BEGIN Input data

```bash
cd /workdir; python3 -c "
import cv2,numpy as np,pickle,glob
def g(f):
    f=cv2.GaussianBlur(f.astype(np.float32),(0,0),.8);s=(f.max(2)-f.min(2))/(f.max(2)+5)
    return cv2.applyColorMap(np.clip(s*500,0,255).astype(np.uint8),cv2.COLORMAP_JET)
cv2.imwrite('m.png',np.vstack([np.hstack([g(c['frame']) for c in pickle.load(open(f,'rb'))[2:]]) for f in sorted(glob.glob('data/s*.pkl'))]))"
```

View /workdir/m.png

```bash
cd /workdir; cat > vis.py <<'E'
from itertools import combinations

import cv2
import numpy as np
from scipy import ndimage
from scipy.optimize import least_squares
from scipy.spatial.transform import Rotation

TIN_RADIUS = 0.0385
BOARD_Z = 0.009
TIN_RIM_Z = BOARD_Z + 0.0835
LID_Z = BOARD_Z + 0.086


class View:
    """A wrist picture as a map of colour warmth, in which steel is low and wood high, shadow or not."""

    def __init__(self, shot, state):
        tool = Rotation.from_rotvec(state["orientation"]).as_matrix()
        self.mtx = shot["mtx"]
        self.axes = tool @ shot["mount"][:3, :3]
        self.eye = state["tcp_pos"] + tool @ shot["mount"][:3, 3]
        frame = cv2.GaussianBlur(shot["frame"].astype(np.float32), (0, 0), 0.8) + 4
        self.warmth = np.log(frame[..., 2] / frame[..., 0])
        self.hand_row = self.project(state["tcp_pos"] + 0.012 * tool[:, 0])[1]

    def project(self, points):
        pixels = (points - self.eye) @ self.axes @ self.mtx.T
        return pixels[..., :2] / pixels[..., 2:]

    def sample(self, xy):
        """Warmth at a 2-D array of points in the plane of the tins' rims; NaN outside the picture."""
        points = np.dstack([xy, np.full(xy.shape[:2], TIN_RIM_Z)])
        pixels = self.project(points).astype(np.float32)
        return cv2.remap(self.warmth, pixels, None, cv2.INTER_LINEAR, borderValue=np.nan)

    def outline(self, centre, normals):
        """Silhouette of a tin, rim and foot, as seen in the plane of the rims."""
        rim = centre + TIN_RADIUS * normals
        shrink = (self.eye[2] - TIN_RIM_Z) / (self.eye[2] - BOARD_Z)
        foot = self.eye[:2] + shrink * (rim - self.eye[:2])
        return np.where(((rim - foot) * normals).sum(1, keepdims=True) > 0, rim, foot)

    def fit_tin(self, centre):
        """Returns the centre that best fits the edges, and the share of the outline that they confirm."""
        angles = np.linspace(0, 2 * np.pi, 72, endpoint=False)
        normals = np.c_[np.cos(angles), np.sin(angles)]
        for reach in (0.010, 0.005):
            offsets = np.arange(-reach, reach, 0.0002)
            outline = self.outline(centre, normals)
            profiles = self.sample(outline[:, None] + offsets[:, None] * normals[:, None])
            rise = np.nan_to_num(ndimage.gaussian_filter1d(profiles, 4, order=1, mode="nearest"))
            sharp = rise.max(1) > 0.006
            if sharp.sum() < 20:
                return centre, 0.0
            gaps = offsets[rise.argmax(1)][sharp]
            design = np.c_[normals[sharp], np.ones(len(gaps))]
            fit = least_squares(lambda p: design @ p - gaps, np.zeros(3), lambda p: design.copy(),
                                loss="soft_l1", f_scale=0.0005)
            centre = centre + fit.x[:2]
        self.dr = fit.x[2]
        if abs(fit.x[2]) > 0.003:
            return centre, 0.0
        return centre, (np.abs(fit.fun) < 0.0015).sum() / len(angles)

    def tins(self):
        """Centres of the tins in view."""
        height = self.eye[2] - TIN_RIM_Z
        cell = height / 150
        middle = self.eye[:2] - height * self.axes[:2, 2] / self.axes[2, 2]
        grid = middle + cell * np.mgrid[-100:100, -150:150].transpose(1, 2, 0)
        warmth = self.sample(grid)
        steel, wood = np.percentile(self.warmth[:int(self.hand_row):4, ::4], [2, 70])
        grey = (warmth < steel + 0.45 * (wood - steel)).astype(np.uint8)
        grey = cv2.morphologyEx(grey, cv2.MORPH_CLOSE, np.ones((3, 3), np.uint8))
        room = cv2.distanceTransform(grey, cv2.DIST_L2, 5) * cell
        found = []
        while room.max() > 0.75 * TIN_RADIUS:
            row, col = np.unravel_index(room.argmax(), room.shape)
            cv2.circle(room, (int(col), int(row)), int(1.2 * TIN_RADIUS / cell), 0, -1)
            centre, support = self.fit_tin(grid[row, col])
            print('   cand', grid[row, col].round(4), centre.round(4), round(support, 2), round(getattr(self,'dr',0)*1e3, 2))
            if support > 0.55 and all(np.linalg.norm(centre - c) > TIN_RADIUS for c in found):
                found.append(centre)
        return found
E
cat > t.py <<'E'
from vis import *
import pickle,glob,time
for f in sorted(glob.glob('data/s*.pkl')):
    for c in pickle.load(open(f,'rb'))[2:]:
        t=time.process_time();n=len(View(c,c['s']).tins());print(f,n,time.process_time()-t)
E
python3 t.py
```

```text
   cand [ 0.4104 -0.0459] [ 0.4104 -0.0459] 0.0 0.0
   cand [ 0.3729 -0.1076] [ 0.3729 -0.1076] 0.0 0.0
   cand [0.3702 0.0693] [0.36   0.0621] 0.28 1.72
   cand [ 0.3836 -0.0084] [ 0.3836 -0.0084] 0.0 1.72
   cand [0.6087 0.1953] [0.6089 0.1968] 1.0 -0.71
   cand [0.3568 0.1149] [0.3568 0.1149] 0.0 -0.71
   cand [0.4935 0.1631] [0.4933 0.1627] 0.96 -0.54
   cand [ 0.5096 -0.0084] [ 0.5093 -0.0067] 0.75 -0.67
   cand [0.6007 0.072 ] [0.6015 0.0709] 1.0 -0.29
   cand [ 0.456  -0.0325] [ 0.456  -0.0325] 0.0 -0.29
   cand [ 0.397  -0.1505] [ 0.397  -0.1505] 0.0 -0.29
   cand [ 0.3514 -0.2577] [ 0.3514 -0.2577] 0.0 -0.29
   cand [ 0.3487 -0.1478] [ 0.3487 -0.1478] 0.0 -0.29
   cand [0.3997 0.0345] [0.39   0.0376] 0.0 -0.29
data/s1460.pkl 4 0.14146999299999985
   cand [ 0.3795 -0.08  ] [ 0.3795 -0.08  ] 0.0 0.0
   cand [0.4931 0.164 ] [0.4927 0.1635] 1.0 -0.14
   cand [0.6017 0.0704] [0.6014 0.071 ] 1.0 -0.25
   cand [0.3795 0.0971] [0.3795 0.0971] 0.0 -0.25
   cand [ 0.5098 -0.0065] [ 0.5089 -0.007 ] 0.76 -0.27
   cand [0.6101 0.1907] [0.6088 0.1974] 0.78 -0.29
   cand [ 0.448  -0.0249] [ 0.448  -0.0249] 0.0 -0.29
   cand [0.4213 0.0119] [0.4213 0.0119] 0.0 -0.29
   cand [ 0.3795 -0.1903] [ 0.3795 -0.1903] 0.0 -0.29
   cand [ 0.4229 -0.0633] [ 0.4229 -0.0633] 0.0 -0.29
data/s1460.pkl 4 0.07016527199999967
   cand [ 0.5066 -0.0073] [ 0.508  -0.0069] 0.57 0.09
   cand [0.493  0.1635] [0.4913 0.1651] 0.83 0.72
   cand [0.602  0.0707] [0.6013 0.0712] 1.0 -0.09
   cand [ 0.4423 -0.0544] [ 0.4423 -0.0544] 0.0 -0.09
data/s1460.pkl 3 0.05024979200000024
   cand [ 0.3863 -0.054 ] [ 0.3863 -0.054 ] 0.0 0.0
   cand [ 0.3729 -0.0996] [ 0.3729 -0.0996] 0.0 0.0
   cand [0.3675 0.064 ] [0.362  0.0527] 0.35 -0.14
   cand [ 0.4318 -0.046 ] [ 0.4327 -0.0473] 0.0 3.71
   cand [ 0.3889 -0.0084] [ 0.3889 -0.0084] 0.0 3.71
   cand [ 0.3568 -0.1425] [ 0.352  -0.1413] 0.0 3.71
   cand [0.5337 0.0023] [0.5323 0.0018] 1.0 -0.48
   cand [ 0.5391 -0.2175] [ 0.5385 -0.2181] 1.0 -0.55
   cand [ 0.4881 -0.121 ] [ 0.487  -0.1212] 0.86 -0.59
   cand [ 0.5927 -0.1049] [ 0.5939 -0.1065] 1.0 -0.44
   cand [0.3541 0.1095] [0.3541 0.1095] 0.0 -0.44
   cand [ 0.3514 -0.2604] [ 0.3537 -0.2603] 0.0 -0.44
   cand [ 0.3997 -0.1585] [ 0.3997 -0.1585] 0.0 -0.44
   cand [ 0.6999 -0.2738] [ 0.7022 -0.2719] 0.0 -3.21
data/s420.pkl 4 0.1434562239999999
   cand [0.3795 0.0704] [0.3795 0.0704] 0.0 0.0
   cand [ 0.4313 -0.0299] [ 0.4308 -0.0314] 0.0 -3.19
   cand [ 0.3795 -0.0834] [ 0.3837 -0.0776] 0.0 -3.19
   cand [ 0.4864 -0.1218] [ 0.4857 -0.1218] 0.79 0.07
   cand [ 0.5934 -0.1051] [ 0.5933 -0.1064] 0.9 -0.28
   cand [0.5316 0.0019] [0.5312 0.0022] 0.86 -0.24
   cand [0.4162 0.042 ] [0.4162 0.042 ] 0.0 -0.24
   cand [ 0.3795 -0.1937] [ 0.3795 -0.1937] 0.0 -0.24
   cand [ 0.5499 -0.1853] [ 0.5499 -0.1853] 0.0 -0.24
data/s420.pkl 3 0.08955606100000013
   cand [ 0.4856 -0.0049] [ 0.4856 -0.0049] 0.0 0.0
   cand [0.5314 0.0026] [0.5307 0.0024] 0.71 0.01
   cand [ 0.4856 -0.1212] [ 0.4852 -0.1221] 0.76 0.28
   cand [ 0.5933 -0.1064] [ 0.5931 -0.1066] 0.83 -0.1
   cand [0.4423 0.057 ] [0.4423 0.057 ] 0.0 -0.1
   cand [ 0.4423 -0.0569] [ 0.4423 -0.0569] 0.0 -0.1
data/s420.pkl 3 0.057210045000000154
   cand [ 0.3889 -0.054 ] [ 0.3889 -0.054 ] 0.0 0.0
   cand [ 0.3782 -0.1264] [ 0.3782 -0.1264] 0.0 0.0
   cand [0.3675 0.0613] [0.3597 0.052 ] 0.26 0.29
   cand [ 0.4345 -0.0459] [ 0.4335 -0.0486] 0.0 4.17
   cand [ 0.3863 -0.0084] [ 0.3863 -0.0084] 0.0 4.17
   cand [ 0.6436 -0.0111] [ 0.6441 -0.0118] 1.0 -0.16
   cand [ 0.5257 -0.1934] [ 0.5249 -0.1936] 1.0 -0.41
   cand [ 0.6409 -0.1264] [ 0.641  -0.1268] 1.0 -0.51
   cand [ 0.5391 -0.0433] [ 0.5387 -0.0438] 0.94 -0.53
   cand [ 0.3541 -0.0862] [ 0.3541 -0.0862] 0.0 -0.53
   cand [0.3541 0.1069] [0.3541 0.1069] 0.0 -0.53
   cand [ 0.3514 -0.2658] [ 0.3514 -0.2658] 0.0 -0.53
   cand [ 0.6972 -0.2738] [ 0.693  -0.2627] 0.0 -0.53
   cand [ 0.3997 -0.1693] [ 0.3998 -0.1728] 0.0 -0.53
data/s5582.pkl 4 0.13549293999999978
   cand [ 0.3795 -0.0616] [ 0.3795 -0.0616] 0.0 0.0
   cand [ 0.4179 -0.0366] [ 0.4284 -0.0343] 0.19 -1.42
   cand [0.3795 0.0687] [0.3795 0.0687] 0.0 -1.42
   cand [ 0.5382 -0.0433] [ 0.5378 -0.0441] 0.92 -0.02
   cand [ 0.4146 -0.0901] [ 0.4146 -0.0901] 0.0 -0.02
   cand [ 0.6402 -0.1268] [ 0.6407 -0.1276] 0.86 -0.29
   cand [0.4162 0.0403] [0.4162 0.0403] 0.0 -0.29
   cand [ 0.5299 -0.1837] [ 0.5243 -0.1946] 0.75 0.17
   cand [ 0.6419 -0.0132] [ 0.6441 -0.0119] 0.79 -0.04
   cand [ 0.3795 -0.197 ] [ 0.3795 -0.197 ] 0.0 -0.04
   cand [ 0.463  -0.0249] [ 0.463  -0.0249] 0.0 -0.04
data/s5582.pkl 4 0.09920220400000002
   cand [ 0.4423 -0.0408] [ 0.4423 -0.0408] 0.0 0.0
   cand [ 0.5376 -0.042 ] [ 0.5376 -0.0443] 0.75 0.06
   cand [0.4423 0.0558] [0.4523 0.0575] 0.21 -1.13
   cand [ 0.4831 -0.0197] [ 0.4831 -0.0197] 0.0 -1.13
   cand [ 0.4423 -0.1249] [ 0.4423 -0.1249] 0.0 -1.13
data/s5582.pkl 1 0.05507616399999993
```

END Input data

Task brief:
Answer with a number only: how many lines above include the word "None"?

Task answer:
2